Now in his 7th year as a high school Italian-language teacher, Cody Mueller can’t imagine a career better suited for him. At one point, however, he came close to giving up on his dream.
“It was a bumpy road there for a while,” the 30-year-old says. “Right out of college, I felt very enthusiastic about everything. I was working part-time but I had a hard time nailing down a full-time position, and I got a little bit exhausted. I started to lose faith in being able to find that stability and I even left teaching for two years.”
A lifelong suburban Chicago resident, Mueller is a first-year Italian teacher at Maine South High School in Park Ridge. Previously, he taught for six years at high schools in Wheeling and Oak Park.
Mueller’s maternal great-grandparents emigrated from Italy, while his father’s side of the family is German. Out of a desire to learn about his culture and history, he started studying Italian and German in junior high school and continued in high school.

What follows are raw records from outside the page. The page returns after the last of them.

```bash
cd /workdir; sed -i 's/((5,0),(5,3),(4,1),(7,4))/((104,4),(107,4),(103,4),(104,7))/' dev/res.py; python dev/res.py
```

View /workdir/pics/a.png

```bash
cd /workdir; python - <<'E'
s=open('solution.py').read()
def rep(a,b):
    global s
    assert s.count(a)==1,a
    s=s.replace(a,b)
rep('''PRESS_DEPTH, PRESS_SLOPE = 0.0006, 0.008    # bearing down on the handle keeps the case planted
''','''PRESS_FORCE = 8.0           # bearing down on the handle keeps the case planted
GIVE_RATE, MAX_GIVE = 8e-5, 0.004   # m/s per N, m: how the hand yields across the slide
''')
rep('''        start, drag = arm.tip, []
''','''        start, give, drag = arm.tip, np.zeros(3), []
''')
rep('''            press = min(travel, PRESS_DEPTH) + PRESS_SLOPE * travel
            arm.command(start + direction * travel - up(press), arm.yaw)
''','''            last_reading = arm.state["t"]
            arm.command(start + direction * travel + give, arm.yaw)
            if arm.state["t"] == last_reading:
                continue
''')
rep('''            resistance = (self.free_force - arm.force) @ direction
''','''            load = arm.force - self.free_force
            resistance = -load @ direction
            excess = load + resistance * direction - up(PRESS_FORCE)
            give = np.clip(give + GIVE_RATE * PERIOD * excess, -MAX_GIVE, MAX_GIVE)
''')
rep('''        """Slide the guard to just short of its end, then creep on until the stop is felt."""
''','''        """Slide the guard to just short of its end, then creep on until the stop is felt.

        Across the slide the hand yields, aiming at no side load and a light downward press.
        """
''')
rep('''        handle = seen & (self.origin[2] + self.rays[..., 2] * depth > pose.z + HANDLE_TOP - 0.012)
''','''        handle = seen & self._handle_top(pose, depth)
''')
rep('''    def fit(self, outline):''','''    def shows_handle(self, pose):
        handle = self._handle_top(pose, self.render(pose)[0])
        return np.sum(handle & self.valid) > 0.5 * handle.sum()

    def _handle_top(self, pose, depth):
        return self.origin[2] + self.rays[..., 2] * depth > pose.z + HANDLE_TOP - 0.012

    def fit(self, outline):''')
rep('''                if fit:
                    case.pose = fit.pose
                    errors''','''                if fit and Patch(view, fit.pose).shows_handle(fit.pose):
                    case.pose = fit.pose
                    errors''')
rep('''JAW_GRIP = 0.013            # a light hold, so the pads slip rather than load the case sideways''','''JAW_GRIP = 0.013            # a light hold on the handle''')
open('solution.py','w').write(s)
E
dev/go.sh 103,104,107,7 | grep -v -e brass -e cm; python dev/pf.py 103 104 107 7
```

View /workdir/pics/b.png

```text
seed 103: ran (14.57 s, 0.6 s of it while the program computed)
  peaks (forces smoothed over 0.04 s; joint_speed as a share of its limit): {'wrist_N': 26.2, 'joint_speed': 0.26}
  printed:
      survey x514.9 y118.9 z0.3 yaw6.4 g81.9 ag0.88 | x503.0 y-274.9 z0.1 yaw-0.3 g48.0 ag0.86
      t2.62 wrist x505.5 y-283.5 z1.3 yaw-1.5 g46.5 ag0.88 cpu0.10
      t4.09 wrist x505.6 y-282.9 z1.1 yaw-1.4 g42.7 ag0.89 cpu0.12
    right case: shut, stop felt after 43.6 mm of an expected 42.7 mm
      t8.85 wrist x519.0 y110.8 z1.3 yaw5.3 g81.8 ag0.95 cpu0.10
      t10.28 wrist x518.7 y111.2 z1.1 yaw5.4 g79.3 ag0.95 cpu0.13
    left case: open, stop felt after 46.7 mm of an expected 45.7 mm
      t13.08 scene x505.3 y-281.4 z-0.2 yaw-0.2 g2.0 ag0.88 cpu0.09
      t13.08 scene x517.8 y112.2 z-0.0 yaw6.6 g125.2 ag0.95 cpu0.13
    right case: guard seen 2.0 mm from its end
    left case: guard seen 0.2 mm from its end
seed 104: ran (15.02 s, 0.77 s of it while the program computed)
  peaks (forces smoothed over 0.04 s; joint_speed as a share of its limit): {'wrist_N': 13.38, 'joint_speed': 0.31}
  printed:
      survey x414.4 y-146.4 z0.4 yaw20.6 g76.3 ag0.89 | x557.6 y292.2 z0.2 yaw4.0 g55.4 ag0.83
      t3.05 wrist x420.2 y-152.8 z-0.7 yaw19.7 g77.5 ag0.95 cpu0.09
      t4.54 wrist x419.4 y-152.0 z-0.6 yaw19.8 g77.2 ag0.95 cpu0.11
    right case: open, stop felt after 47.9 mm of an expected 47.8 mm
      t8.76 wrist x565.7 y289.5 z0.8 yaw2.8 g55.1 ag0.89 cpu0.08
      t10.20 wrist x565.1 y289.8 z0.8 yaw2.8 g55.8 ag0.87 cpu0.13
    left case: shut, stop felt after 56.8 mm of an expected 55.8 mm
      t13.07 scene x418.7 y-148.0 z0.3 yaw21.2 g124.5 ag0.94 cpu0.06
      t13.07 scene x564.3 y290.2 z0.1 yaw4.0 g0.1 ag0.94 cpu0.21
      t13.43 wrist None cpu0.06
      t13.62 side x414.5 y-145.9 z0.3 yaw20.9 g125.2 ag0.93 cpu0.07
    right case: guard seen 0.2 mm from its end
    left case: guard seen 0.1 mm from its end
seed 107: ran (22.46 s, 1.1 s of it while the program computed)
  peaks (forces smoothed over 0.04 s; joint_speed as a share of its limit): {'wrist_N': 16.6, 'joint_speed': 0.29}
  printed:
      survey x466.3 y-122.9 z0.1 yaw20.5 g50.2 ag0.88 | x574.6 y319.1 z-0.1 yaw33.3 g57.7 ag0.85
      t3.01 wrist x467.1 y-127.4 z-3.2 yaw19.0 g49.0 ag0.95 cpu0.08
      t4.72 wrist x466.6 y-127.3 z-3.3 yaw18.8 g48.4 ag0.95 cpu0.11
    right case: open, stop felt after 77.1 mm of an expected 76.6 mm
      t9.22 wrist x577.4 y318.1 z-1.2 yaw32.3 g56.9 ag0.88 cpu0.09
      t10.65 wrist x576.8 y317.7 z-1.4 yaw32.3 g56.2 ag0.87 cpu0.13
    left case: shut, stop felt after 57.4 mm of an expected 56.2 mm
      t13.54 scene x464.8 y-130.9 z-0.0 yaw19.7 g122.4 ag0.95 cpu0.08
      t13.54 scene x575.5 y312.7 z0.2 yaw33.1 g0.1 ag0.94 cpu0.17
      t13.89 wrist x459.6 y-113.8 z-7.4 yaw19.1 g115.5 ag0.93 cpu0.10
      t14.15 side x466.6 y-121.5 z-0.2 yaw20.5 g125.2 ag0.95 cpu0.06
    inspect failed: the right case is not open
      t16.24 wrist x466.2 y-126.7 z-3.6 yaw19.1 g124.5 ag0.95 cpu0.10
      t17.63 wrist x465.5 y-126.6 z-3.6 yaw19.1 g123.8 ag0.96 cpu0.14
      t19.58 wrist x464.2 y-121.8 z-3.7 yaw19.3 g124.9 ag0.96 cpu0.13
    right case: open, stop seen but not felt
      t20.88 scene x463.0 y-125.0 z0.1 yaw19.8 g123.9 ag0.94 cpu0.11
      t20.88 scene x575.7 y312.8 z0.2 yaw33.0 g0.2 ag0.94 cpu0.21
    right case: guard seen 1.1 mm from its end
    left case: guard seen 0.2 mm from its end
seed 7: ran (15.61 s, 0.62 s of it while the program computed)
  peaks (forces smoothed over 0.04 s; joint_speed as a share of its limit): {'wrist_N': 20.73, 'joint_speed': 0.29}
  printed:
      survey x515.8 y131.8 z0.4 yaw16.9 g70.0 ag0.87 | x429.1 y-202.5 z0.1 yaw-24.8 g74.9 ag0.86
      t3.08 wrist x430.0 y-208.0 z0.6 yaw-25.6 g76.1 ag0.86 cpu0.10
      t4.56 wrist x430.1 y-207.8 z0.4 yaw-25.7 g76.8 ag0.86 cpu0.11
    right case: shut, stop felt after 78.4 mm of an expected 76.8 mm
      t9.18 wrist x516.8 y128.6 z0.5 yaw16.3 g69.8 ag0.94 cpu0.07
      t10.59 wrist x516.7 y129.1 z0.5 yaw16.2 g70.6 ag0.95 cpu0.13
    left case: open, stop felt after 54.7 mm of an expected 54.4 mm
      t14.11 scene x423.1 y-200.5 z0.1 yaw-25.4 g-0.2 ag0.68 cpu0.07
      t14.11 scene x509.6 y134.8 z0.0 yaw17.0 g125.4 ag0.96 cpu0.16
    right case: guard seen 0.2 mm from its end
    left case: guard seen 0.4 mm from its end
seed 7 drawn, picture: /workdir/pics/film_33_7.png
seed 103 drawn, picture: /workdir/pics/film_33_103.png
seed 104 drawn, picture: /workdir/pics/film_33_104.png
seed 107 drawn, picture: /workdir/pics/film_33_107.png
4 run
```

When he started pondering what to study in college, his Italian teacher pointed out he was a great student and suggested he pursue that further, which he hadn’t considered until then, he says.
Mueller enrolled at Dominican University in River Forest and earned a bachelor’s degree in Italian studies and a K-12 teaching certificate. “My high school teachers were also fantastic, but it was in college they were able to really teach the details,” he says, especially crediting Dominican professors Tonia Triggiano and Veena Carlson. “Everything just kept coming so naturally. They’re really fantastic.”
For a few years after graduation, he taught in Wheeling and Oak Park, driving 30 miles back and forth, and never having the chance to settle in or focus on professional development. He stopped teaching in 2021 when enrollment decreased due to the COVID-19 pandemic, and pivoted to working in construction for a couple of years. He’d decided to become a police officer when suddenly he got a call from his current employer, he says.
“I didn’t think I would be interested until the phone call came,” he recalls, “but it was a no brainer. It was what I always set out to do. I would have regretted it if I didn’t take that chance.”
Mueller has a wife, Kelli, and a baby daughter, Wren, who’s already begun learning Italian from her father. He has traveled to Italy more than 15 times thanks to friendships he developed with Italian exchange students in high school. In fact, he and his colleague at Maine South High School, Cristina Modica, are working on starting an exchange program with an Italian high school in Bari, Puglia.
Mueller says his goal in the classroom is to connect with his students and “be a teacher they will remember for a long time. “I am just trying to light the same fire in as many kids as I can that was lit in me, and trying to expose kids to new cultures and the beauty of being able to travel and speak another language in the country where that language is native.”
His future plans include signing up for a teaching-related online master’s degree in Italian. Outside of work, he’s into carpentry — he built his home’s bar, coffee table set and dining table — and likes to study other languages, like French, German and Spanish. He also enjoys making homemade wine and beer with his cousin, an old family tradition that the two of them revived.